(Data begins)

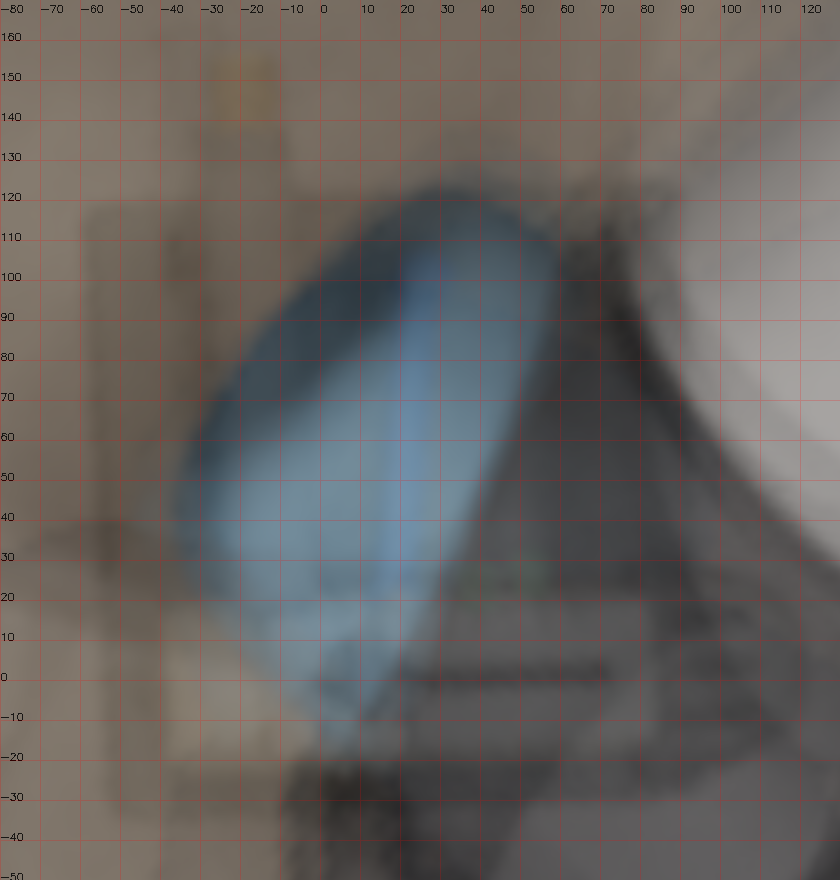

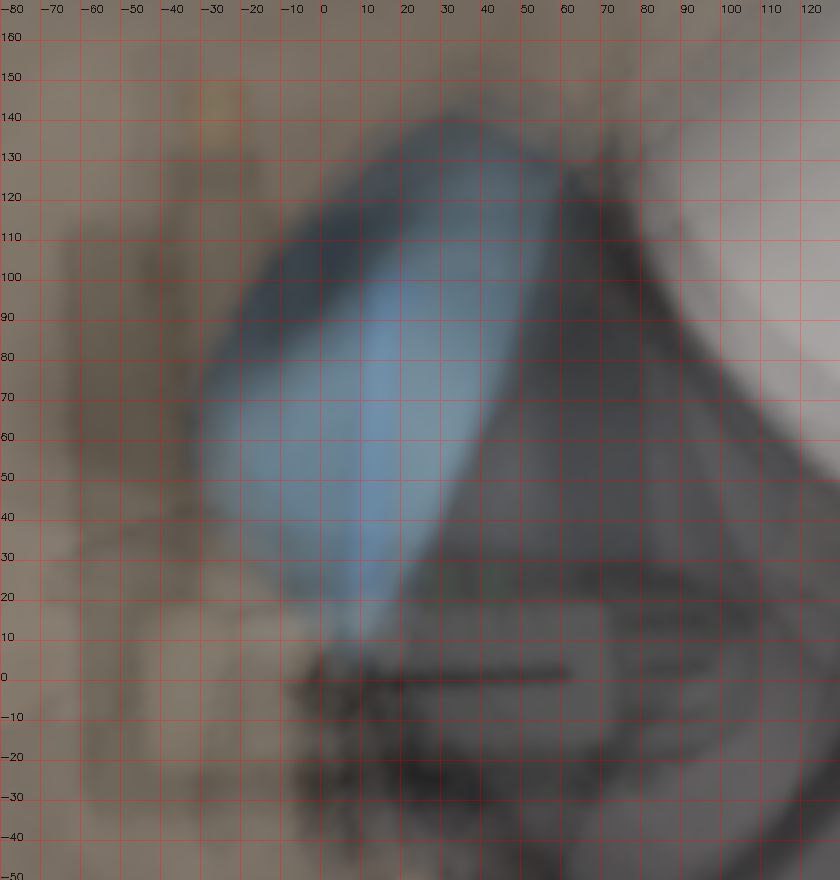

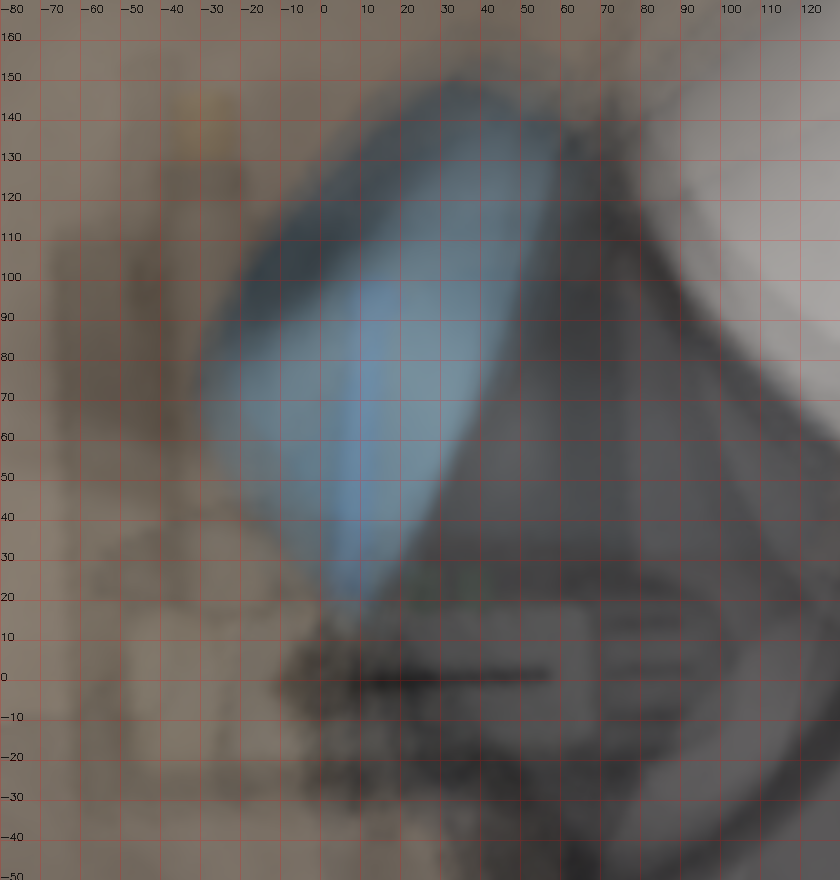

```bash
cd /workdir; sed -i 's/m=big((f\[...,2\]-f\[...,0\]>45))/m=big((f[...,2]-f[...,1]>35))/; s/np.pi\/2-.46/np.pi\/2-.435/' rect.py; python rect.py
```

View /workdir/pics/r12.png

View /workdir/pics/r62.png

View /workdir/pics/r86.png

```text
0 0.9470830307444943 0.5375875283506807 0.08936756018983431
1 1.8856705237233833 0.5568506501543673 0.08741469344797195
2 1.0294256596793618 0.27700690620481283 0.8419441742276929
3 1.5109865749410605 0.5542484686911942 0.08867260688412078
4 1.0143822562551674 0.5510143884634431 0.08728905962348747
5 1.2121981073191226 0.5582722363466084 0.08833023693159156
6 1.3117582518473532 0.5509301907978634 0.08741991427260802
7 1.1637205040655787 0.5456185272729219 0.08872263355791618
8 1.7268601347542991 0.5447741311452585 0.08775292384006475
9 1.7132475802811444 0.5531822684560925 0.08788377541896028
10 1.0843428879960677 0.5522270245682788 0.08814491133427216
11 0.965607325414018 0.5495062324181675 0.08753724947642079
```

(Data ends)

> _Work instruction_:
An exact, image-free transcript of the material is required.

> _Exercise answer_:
```bash
cd /workdir; sed -i 's/m=big((f\[...,2\]-f\[...,0\]>45))/m=big((f[...,2]-f[...,1]>35))/; s/np.pi\/2-.46/np.pi\/2-.435/' rect.py; python rect.py
```

View /workdir/pics/r12.png

View /workdir/pics/r62.png

View /workdir/pics/r86.png

```text
0 0.9470830307444943 0.5375875283506807 0.08936756018983431
1 1.8856705237233833 0.5568506501543673 0.08741469344797195
2 1.0294256596793618 0.27700690620481283 0.8419441742276929
3 1.5109865749410605 0.5542484686911942 0.08867260688412078
4 1.0143822562551674 0.5510143884634431 0.08728905962348747
5 1.2121981073191226 0.5582722363466084 0.08833023693159156
6 1.3117582518473532 0.5509301907978634 0.08741991427260802
7 1.1637205040655787 0.5456185272729219 0.08872263355791618
8 1.7268601347542991 0.5447741311452585 0.08775292384006475
9 1.7132475802811444 0.5531822684560925 0.08788377541896028
10 1.0843428879960677 0.5522270245682788 0.08814491133427216
11 0.965607325414018 0.5495062324181675 0.08753724947642079
```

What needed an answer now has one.